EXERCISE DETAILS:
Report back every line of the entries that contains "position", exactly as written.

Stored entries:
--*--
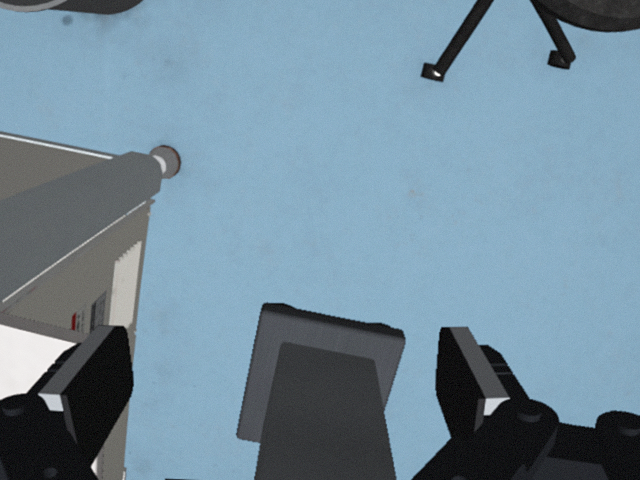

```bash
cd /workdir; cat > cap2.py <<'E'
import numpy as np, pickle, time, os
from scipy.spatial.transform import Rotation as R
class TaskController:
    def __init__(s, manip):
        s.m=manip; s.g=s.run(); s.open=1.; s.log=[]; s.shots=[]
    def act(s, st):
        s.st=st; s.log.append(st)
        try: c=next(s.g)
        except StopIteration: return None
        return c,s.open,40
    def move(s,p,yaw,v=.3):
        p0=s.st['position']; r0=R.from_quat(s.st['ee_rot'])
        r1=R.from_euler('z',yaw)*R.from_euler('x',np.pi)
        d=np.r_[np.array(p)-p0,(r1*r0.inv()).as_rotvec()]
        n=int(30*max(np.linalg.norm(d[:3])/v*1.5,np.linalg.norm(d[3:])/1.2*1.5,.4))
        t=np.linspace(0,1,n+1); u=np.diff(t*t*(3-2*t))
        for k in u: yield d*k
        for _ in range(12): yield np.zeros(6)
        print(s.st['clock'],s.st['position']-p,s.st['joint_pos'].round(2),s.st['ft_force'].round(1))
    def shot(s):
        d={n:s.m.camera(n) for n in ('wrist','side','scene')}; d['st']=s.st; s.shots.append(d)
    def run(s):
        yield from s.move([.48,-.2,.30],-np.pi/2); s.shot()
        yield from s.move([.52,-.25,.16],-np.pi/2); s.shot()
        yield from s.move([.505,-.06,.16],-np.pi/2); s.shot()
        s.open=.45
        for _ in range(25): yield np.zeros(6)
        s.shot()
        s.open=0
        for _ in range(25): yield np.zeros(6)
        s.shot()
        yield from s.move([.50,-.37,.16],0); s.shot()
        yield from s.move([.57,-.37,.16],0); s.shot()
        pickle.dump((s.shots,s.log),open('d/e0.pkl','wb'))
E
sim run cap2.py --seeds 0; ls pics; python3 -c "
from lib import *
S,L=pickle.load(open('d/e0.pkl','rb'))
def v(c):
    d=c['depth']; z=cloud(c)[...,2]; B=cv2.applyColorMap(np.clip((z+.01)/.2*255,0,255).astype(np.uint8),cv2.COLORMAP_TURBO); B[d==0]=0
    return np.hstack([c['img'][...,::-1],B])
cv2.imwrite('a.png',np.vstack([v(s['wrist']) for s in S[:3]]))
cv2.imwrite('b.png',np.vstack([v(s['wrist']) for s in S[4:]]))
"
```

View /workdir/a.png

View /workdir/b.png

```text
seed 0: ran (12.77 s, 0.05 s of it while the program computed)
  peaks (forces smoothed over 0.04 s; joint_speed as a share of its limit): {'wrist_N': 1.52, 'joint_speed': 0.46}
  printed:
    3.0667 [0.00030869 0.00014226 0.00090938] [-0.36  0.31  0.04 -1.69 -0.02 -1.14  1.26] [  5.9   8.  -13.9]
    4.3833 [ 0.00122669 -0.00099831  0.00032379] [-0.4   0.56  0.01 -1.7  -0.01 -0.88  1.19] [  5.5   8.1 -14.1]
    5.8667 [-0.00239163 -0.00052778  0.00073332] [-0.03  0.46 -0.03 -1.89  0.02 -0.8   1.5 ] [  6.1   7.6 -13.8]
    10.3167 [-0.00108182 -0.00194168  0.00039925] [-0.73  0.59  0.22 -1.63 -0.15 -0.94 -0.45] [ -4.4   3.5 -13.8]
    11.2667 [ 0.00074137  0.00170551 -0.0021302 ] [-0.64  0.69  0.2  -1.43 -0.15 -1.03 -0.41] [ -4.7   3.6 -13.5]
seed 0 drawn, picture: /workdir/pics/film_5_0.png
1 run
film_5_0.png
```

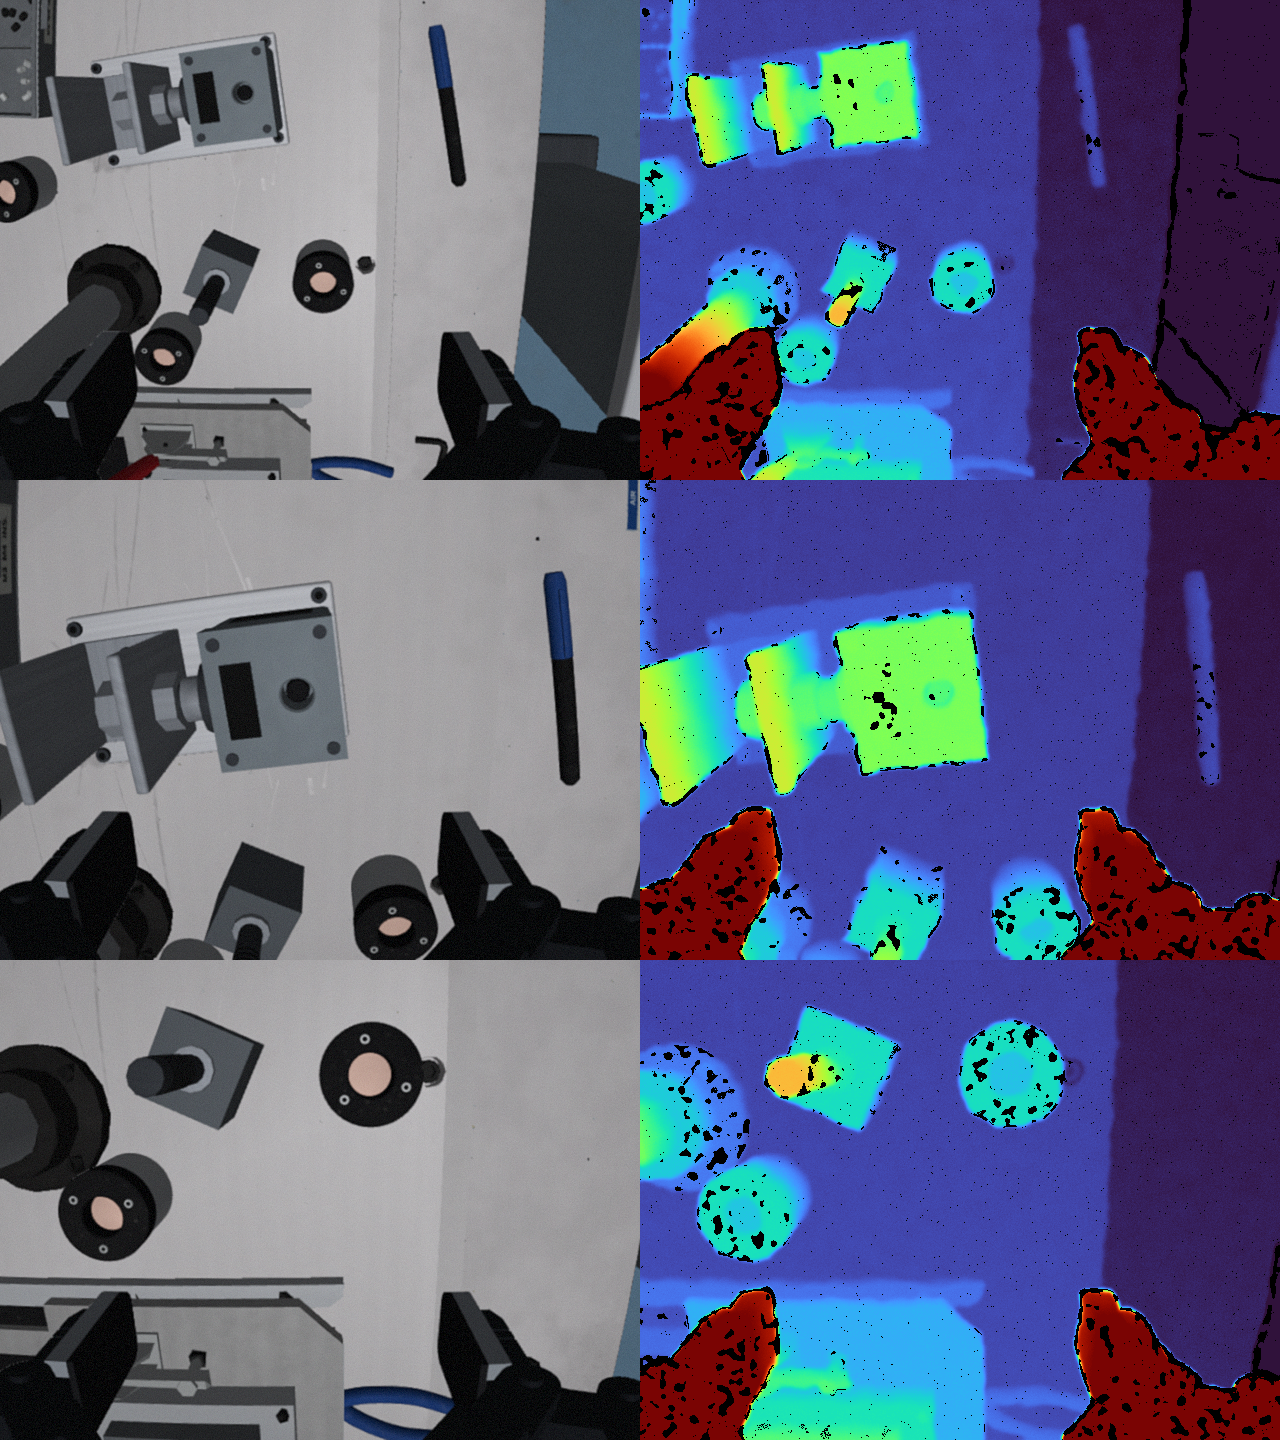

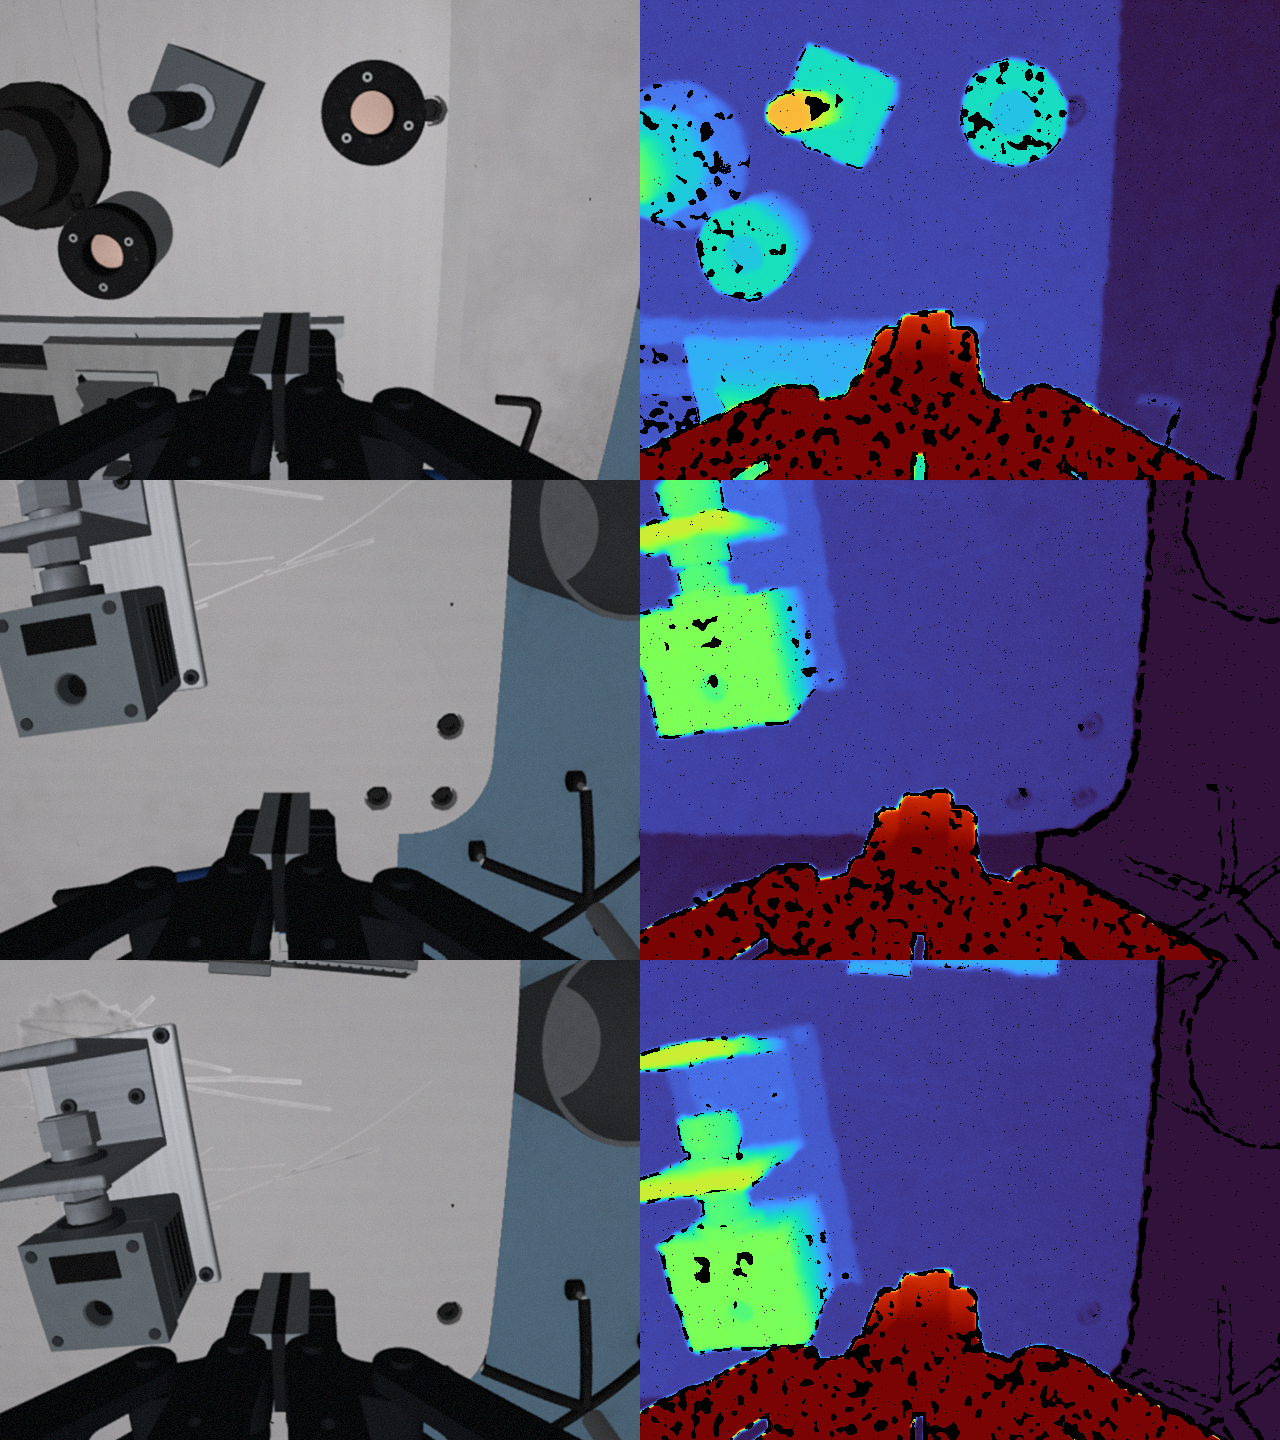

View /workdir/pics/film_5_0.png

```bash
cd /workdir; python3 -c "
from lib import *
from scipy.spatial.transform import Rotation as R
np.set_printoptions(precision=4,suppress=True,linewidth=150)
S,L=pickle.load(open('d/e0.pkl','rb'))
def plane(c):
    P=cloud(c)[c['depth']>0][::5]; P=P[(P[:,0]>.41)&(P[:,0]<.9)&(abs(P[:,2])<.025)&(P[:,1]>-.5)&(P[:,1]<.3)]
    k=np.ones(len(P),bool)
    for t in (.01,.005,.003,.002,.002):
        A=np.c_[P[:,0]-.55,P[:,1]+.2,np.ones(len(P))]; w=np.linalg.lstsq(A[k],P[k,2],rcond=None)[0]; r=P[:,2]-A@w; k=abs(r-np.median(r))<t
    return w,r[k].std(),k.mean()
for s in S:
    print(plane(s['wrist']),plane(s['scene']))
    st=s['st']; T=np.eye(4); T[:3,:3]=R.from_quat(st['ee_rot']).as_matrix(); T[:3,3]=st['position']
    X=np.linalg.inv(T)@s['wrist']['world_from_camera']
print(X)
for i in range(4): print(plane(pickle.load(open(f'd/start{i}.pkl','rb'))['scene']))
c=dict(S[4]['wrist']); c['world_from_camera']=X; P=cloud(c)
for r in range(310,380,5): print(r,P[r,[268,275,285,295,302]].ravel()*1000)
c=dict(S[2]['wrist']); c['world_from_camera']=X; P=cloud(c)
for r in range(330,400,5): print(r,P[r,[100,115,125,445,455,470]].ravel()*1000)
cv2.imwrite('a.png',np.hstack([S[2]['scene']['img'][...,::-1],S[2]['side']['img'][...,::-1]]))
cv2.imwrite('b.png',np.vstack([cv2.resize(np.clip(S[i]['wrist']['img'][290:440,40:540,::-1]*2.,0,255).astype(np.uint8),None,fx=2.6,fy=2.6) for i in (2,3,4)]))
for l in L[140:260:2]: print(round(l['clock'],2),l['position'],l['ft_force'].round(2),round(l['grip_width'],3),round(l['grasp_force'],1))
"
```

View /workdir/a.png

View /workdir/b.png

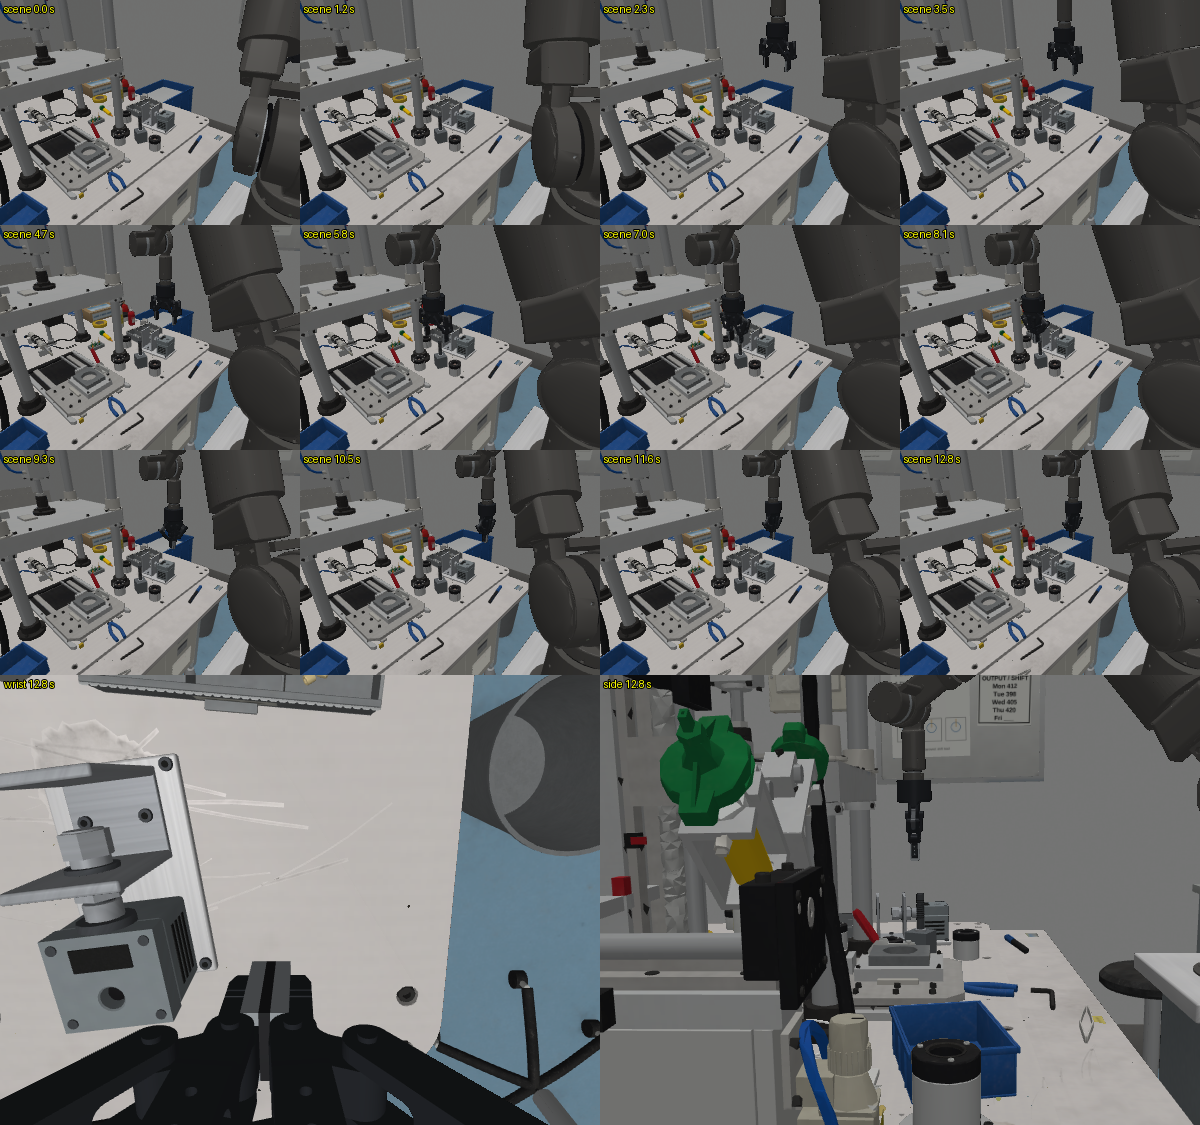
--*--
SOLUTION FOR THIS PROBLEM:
        p0=s.st['position']; r0=R.from_quat(s.st['ee_rot'])
        print(s.st['clock'],s.st['position']-p,s.st['joint_pos'].round(2),s.st['ft_force'].round(1))
    st=s['st']; T=np.eye(4); T[:3,:3]=R.from_quat(st['ee_rot']).as_matrix(); T[:3,3]=st['position']
for l in L[140:260:2]: print(round(l['clock'],2),l['position'],l['ft_force'].round(2),round(l['grip_width'],3),round(l['grasp_force'],1))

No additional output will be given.